The Japanese earthquake and general instability in the marketplace has driven the June futures up from 98.545 on March 1st to 98.66 today – which is pricing in a small chance that the Bank of Canada will increase interest rates on their May 31 interest rate announcement. It is far more likely that the short term rate will be 1%.

The futures still anticipate that the year-end short-term rate will be 1.5%, so it will be interesting to see if this comes to fruition.
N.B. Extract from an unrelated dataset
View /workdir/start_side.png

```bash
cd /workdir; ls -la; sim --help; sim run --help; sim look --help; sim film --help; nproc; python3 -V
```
With reports of food inflation rising (primarily due to commodity price increases), the Bank may have to make an undesirable decision to raise interest rates to stem inflation, which would have an adverse effect on the economy and stock markets.

I stated earlier I do not expect the Bank of Canada to raise interest rates until 10-year government bonds go above 3.5%, and they are presently at 3.19%:

Notably, the Canadian 10-year bond is trading at a yield of 10bps less than the US 10-year note.
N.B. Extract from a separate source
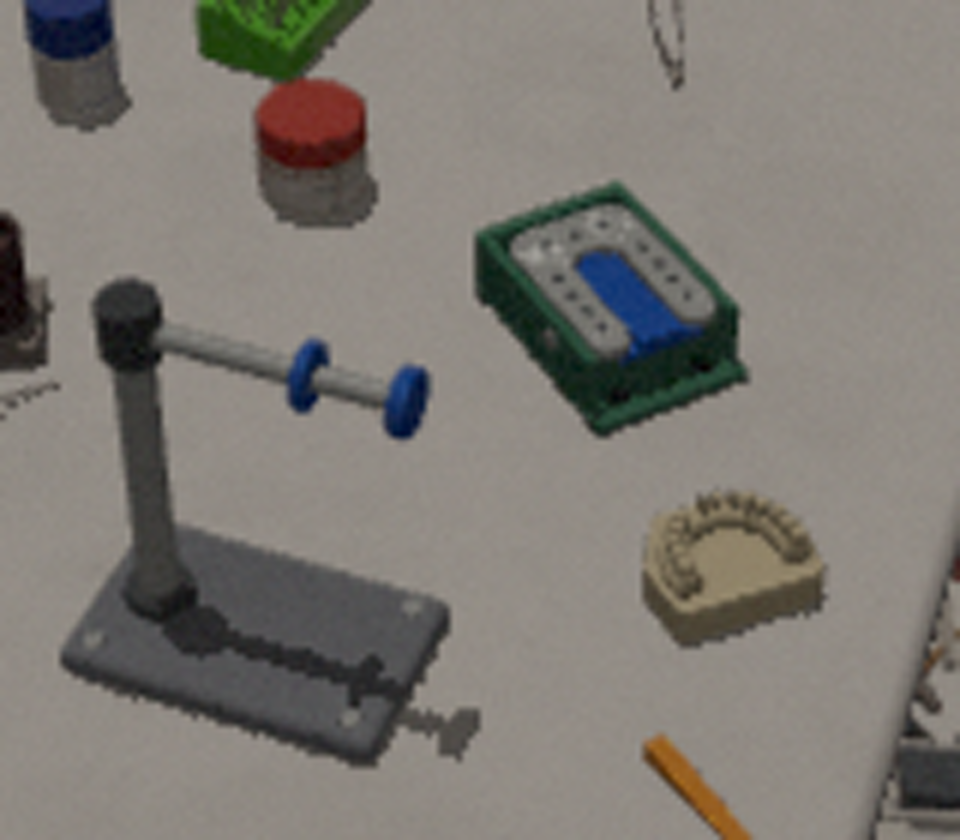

Questrade – Cash withdrawing is timely

Out of all the issues (1, 2) that Questrade has, cash management is not one of them. I have made several cash withdrawals through the course of late 2010 and 2011 as I have exited my debenture positions and they have been deposited via EFT to my bank account in a timely fashion.

I have been scouring the internet and have been reading nothing but trouble stories from people as they have done significant back-office migration since early February. It generally does not inspire confidence, which is why I entrust most of my idle cash balances to Ally (up to the CDIC limit!) and Interactive Brokers.

As long as you keep your transactions simple with Questrade, you should have no problem with them. If there is anything out of the ordinary or anything that could possibly warrant human interaction, then your mileage will vary – greatly.

Bank of Canada leaves rates at 1%

As predicted, the Bank of Canada leaves rates at 1%, citing:

The recovery in Canada is proceeding slightly faster than expected, and there is more evidence of the anticipated rebalancing of demand. While consumption growth remains strong, there are signs that household spending is moving more in line with the growth in household incomes. Business investment continues to expand rapidly as companies take advantage of stimulative financial conditions and respond to competitive imperatives. There is early evidence of a recovery in net exports, supported by stronger U.S. activity and global demand for commodities. However, the export sector continues to face considerable challenges from the cumulative effects of the persistent strength in the Canadian dollar and Canada’s poor relative productivity performance.

While global inflationary pressures are rising, inflation in Canada has been consistent with the Bank’s expectations. Underlying pressures affecting prices remain subdued, reflecting the considerable slack in the economy.

This language is similar to the previous release, and suggests that at the April 12th release that the Bank of Canada, barring any major events between now and then, will be keeping rates steady at 1% for that meeting.

BAX Futures are a shade higher, although it should be noted that the June future is at 98.545, implying a coin toss for a 0.25% rate hike at the May 31, 2011 announcement.